Further, waste disposal management programmes that focus on resale and redeployment of network and information technology equipment can be implemented.

“Once the life span of this equipment is exhausted, it can be recycled responsibly using approved recycling agencies. Obsolete batteries, classified as hazardous waste, can go to a licensed facility for incineration.
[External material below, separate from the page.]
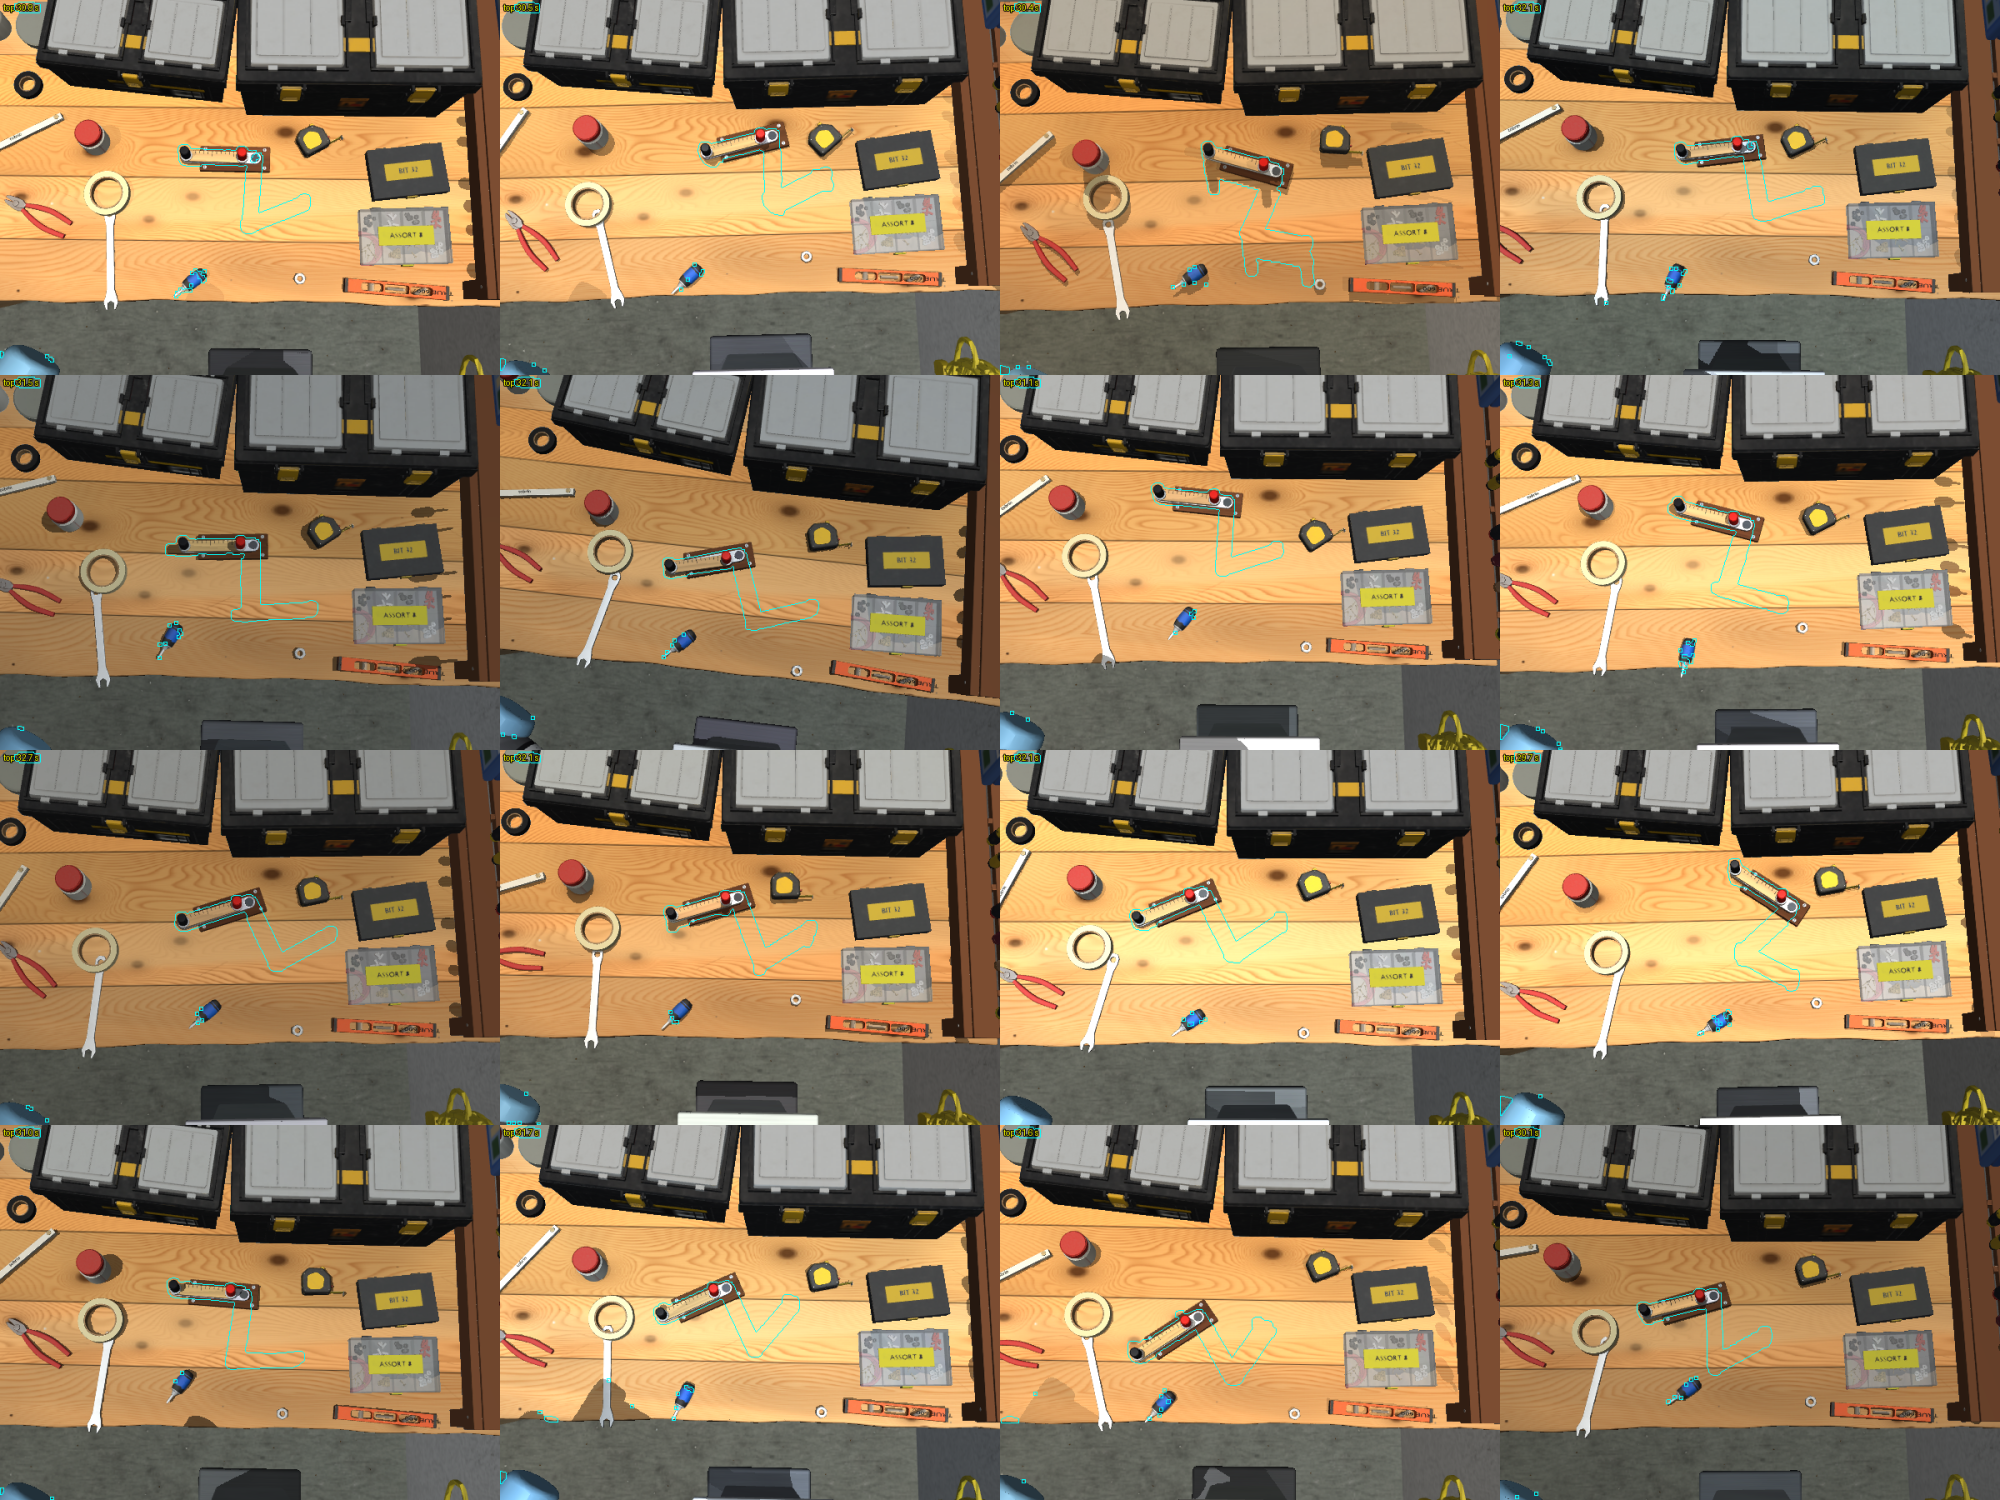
In this way, network equipment can be diverted from landfill sites and not harm the environment,” he continues.

In addition, regulation can promote sustainability in design and manufacturing through material and process requirements for electronics, tax and subsidies.

“Regulation, such as South Africa’s extended producer responsibility scheme, can also be a positive step to support the circular economy while strengthening the resilience and scalability of e-waste initiatives.”

However, effective policies targeting e-waste require knowledge sharing by all stakeholders across the value chain and addressing current data gaps in e-waste streams for better decision-making, he says.

“If we are to alleviate the enormous challenge of e-waste and reduce its impact on the environment and human health, we need to come together to drive real change.

“By promoting a circular economy and collaborating across the value chain, we can ensure the digital revolution is not just a leap forward in technology but also a leap forward in environmental consciousness and responsibility.”

Chege highlights the various e-waste initiatives Vodacom, Vodafone and various subsidiaries are involved in.

One such initiative in Egypt is a partnership among Vodafone Egypt, the Egyptian Ministry of Environment, the UN Development Programme and the Federation of Egyptian Industries to develop the e-TADWEER digital platform.

Launched in April 2021, the platform encourages citizens to recycle old electronic devices safely through awareness campaigns and discounts and vouchers in exchange for products, with 70.8-million tonnes of e-waste, equivalent to 390 000 midsized cars, having been recycled since.

In Kenya, Safaricom partnered with the Waste Electrical and Electronic Equipment Centre and the National Environment Management Authority to create an e-waste management programme to enable customers to deposit used electronic equipment at any of Safaricom’s retail centres and offices countrywide.